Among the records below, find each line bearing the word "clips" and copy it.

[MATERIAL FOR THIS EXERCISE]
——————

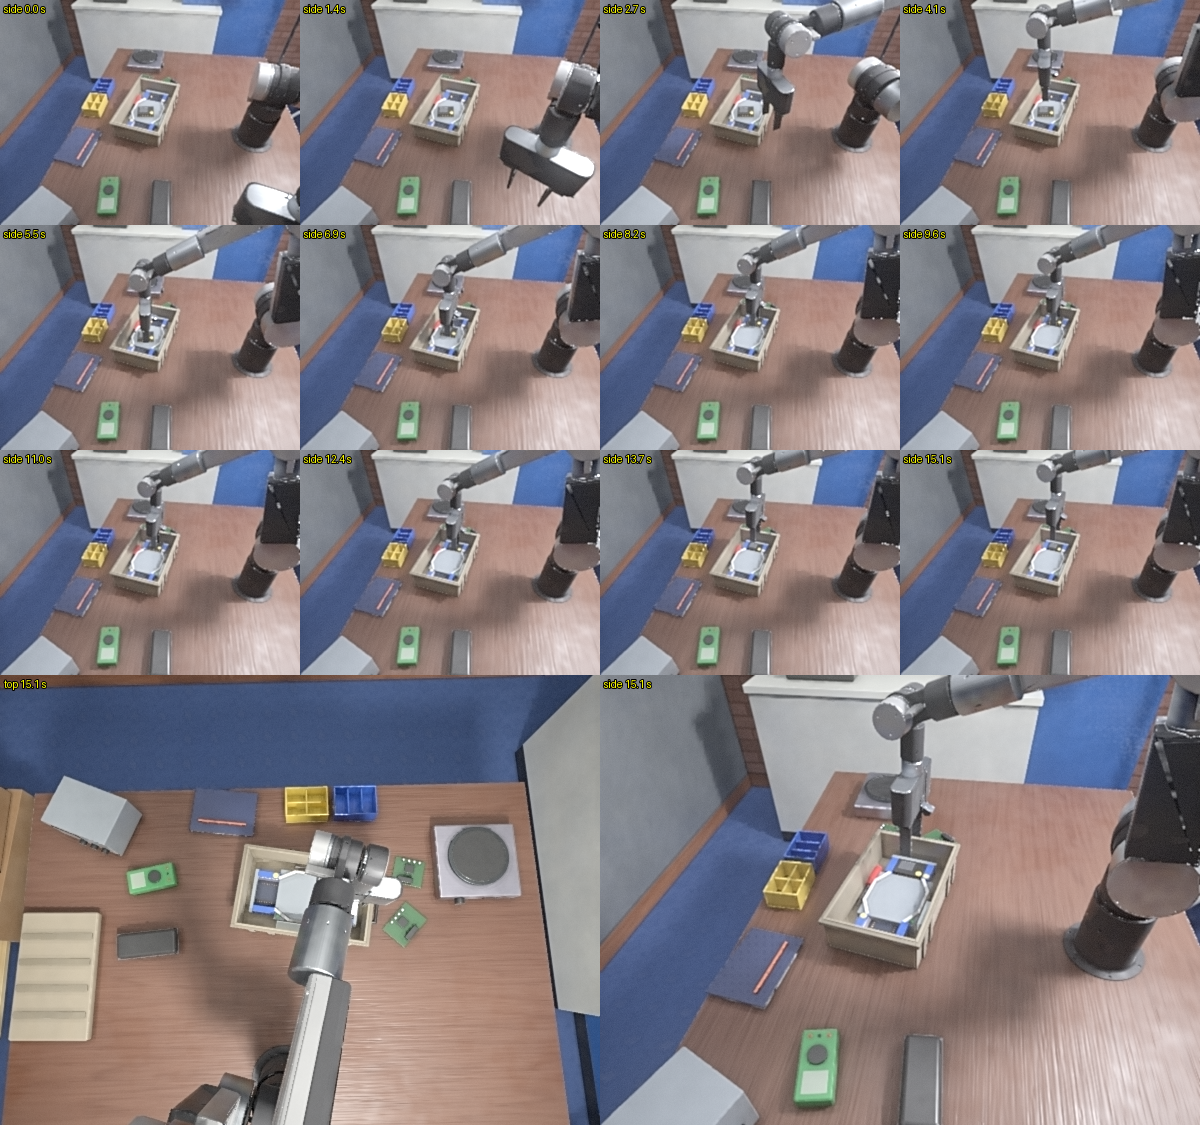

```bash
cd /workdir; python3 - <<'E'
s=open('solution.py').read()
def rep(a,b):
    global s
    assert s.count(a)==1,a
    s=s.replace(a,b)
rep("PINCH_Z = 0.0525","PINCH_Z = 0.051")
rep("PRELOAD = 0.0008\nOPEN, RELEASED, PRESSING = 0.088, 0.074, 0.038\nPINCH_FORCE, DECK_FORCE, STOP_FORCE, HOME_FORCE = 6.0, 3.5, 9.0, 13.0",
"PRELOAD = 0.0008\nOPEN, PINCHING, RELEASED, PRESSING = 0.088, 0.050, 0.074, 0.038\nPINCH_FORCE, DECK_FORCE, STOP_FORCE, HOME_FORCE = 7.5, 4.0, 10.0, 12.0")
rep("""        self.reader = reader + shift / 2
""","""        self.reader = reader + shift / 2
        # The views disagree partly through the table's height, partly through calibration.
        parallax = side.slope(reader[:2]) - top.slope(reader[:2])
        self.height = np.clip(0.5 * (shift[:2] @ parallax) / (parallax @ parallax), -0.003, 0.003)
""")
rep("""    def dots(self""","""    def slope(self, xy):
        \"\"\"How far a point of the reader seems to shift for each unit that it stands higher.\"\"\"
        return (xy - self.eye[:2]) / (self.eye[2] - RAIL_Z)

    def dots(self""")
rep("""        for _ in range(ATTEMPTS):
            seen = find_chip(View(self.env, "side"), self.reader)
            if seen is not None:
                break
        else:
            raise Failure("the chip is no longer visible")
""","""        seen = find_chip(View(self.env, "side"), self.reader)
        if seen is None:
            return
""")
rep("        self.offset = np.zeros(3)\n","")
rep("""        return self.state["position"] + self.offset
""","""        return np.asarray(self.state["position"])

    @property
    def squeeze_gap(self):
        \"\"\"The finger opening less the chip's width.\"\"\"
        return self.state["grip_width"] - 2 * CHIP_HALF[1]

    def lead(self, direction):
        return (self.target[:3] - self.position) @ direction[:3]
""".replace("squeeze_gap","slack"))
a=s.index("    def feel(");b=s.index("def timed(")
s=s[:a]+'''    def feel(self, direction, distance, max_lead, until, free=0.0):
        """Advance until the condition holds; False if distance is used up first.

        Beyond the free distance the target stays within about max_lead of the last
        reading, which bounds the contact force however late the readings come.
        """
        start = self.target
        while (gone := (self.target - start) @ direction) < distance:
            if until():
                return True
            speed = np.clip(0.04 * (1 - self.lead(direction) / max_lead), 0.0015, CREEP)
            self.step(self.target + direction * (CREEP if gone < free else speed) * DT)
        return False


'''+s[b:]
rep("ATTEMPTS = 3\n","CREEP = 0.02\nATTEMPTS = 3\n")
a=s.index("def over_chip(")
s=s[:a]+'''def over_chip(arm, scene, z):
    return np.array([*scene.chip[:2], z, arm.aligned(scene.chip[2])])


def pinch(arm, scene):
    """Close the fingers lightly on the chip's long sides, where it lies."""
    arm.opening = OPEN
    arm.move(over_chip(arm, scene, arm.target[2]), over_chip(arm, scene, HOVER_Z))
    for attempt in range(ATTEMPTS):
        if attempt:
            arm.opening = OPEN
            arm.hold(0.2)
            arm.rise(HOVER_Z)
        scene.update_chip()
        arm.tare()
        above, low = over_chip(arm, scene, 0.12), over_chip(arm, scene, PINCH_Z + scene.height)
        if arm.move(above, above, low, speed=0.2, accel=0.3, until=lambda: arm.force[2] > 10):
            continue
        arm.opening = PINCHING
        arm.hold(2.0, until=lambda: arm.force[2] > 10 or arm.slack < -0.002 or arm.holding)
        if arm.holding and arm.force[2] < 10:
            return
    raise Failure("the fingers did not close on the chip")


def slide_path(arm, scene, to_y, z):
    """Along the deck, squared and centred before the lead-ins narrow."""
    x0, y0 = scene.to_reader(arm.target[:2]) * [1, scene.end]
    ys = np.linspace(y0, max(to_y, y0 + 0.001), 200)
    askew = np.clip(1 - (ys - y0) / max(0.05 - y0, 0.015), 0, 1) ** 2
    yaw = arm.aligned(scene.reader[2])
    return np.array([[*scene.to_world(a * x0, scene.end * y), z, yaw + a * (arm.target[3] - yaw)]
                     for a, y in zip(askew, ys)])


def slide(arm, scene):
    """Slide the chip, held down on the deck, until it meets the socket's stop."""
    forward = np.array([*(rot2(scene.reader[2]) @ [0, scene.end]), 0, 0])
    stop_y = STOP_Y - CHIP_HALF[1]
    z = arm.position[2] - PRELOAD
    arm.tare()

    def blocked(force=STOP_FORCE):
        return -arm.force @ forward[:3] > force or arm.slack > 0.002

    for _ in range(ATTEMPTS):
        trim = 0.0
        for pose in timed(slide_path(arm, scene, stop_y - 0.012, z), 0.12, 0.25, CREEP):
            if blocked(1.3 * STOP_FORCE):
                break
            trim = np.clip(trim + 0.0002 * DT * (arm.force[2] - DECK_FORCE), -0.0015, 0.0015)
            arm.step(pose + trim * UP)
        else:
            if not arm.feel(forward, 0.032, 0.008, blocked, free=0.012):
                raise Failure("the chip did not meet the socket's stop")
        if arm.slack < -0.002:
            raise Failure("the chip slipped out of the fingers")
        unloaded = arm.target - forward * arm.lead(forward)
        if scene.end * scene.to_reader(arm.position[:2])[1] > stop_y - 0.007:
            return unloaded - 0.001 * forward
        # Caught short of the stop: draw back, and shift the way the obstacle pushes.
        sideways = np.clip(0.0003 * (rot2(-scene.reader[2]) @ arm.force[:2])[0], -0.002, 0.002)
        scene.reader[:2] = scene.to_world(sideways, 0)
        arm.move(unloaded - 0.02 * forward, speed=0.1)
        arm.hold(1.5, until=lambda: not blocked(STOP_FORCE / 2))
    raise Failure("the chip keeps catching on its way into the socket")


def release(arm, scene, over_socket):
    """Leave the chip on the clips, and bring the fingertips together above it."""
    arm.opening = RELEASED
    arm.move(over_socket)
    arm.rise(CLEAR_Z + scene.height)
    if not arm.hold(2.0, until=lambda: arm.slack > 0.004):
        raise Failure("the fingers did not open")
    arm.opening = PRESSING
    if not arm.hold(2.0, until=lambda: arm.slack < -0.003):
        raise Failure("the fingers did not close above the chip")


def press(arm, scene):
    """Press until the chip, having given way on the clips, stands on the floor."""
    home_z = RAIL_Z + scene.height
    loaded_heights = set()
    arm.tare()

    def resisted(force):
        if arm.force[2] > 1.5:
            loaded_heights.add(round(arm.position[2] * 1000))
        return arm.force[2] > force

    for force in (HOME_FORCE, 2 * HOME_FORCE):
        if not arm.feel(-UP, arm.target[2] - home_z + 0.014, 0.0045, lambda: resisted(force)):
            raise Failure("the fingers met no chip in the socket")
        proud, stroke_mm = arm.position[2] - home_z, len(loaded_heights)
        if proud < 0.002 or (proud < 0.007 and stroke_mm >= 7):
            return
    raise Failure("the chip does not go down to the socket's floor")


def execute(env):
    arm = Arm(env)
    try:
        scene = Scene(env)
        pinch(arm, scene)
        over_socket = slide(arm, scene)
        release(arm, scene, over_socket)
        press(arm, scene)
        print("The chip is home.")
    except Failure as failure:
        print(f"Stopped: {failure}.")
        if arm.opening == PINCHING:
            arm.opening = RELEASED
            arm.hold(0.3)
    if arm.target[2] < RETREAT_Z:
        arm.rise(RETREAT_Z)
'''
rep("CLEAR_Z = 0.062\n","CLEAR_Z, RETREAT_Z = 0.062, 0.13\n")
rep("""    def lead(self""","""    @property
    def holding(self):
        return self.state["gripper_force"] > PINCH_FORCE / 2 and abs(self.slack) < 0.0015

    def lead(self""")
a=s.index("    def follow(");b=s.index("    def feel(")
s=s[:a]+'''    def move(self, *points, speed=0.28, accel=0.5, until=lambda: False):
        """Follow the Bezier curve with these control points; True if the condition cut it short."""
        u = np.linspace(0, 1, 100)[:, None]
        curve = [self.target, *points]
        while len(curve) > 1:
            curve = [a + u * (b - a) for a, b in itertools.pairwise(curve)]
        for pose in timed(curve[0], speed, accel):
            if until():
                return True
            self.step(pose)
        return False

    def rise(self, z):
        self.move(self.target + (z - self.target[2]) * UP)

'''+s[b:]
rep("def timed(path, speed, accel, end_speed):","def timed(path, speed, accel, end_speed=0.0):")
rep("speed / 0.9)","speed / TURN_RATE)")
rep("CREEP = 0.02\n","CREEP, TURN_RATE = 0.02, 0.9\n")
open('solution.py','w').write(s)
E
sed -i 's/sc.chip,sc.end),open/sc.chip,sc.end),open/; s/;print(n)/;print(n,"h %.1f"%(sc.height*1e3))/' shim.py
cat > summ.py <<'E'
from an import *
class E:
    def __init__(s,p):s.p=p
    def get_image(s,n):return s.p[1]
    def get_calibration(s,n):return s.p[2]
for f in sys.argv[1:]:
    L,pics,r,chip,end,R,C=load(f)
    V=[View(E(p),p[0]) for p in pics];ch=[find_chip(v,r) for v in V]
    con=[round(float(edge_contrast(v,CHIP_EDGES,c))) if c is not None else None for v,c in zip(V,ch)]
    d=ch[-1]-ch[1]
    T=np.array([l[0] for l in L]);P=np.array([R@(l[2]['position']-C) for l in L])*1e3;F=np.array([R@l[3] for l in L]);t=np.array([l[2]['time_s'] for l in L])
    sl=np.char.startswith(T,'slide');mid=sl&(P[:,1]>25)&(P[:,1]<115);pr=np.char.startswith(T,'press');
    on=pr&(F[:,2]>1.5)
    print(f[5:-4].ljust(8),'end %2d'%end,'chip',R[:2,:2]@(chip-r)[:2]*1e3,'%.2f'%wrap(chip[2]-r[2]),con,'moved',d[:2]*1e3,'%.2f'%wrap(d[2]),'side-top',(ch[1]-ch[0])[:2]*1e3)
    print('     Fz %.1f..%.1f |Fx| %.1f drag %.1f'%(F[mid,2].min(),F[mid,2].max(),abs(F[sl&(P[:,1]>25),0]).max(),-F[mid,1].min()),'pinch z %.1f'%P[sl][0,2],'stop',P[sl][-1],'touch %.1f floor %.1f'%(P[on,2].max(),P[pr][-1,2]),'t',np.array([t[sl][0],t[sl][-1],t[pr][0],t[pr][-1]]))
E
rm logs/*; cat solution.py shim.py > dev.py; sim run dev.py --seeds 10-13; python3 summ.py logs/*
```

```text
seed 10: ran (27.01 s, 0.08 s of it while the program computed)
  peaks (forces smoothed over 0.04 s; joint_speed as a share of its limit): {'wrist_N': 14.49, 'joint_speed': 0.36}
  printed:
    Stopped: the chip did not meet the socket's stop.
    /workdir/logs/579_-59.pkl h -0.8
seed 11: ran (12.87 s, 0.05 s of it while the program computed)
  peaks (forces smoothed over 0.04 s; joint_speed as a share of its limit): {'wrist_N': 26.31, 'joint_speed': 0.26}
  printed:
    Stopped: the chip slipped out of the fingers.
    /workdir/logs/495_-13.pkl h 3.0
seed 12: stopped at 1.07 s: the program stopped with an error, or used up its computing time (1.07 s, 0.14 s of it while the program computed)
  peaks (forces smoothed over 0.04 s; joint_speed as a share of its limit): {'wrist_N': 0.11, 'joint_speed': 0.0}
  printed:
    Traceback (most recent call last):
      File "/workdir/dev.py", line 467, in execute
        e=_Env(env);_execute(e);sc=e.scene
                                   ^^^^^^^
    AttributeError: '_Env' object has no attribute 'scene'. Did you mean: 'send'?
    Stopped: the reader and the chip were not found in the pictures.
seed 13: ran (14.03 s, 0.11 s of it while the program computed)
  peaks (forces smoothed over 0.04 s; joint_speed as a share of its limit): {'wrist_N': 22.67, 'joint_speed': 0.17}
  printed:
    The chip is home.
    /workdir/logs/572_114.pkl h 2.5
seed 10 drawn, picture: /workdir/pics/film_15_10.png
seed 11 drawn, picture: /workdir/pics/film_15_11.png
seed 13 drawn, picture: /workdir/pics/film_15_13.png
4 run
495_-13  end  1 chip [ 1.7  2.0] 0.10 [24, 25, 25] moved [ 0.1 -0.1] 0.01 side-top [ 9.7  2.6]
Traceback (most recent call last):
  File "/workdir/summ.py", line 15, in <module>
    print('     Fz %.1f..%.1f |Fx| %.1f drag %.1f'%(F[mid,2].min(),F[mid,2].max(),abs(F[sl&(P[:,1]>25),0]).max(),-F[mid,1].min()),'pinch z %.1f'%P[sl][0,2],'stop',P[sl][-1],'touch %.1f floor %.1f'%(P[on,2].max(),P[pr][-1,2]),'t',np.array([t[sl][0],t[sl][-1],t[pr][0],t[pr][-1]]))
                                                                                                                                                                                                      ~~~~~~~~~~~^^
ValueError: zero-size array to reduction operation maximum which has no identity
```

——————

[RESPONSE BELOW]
    """Leave the chip on the clips, and bring the fingertips together above it."""
    """Press until the chip, having given way on the clips, stands on the floor."""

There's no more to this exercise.